A quote is a user-defined rule for the state chain, and is produced at the request of the user when they want to provide liquidity, withdraw liquidity, or conduct a swap. The quote will contain all of the user-defined parameters associated with that quote type, and gives the vault node network all of the information it requires to process these actions once the correct conditions are met in the state chain. Quotes are generated and inserted into the state chain by quoters.


To complete a swap, vault nodes need to be able to differentiate incoming transactions. When providing a quote, the quoter will need to generate a unique chain-specific identifier for the deposit, usually accomplished by generating a new address to be used when sending funds to the underlying vault. Quotes can also include rules such as slippage-limits, return addresses, and timeout rules. Once the quote is in the state chain, users can verify it and its contents publicly before sending funds to be swapped.

Liquidity Provision

Liquidity provision works in a similar way to regular swaps. Liquidity providers are required to interact with a quoter to fund liquidity pools.

Because of the cross-chain nature of Chainflip, and because liquidity providers often do not have a perfectly balanced portfolio of assets to add into liquidity pools, Chainflip supports asymmetric liquidity provision. This means anyone with any ratio of assets between two sides of a liquidity pool — including just one of the assets — can easily provide liquidity for that pool without having to manually rebalance their portfolio: instead, Chainflip automates the rebalance by performing an implicit asset swap of the provided liquidity within the liquidity pool itself.

Before adding liquidity to a pool, a liquidity provider must supply a quoter with the parameters for their liquidity, including their return address(es), a withdrawal code, and a quote expiry time.
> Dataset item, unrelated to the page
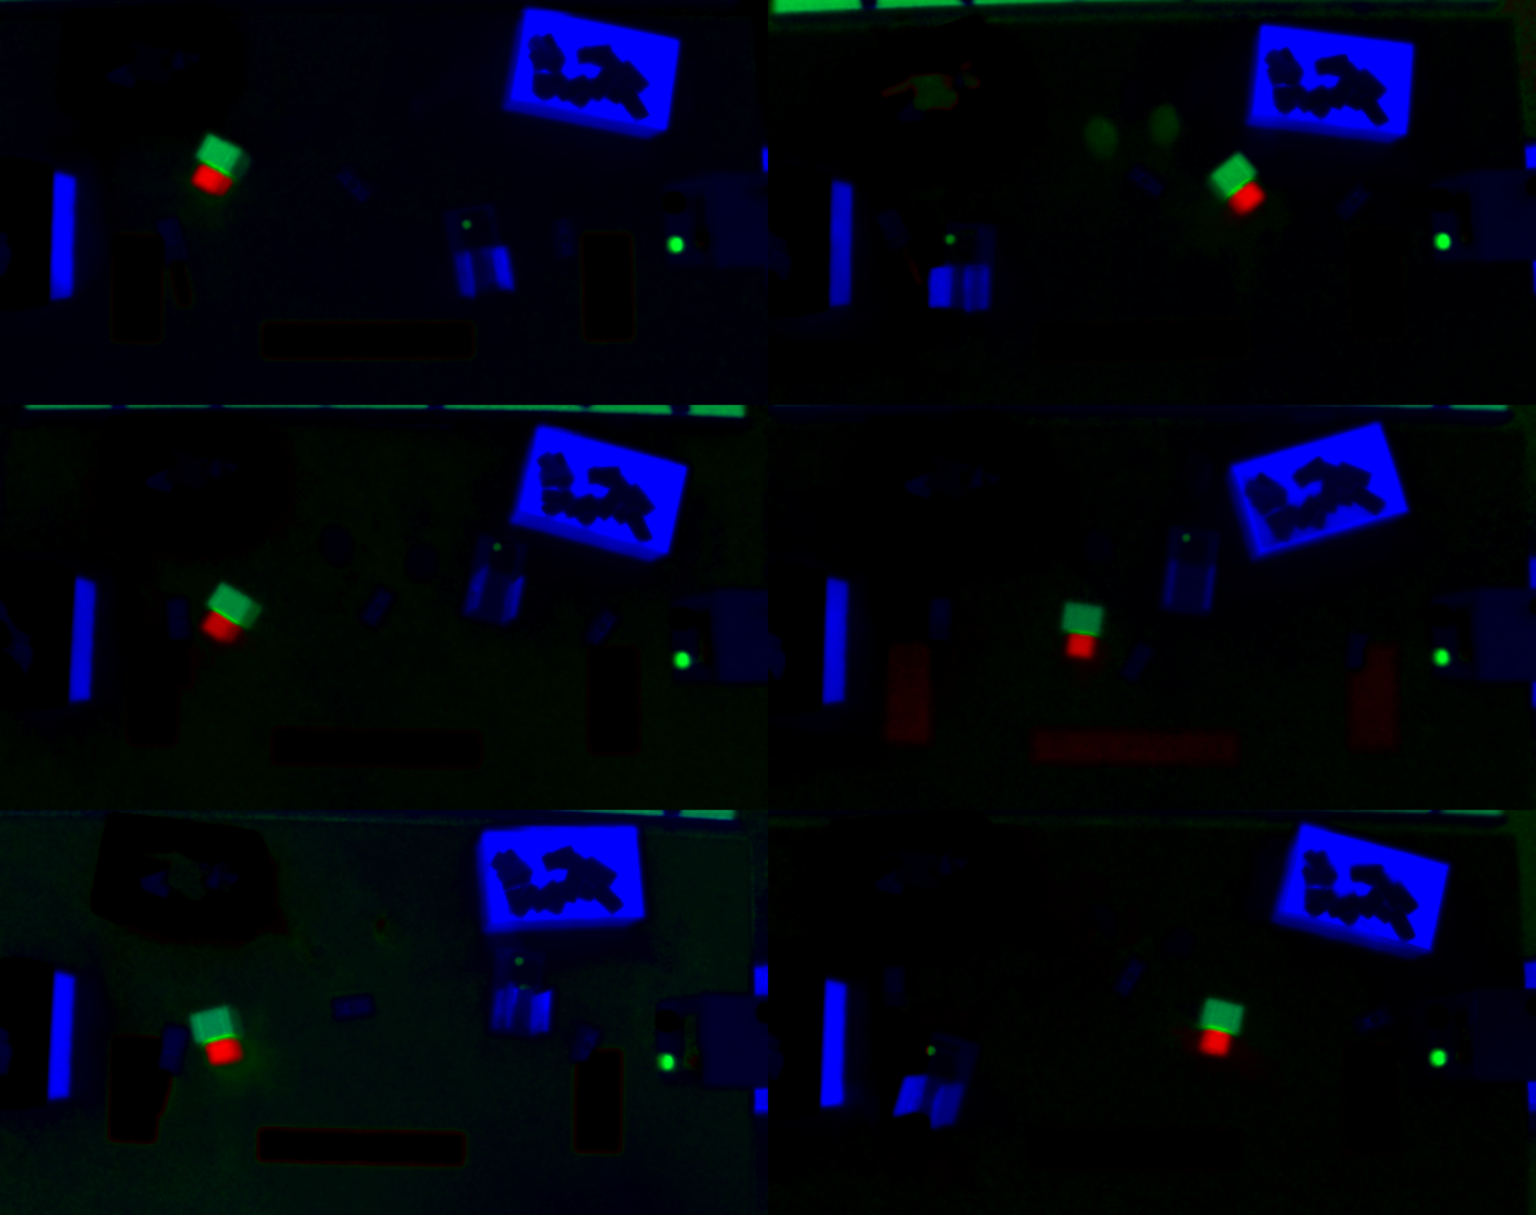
With this information, the quoter can generate address(es) for the provider to send their liquidity to, and add the quote to the state chain.

Once the user sends funds to the address(es) specified in the liquidity provision quote — or once the quote expires — the vault nodes execute the provision quote. Deposited amounts that precisely match the existing liquidity pool ratio are credited directly, while any remaining balance is handled as if the provisioner had first performed a swap to the required ratio. This liquidity is then added to the pool for use by swappers.

Liquidity Withdrawal

In order to retrieve liquidity being used in a pool, providers can generate a withdrawal quote through quoters. By specifying return addresses and initially generating a withdrawal keypair providers have multiple means of authentication which can be used to trigger a withdrawal.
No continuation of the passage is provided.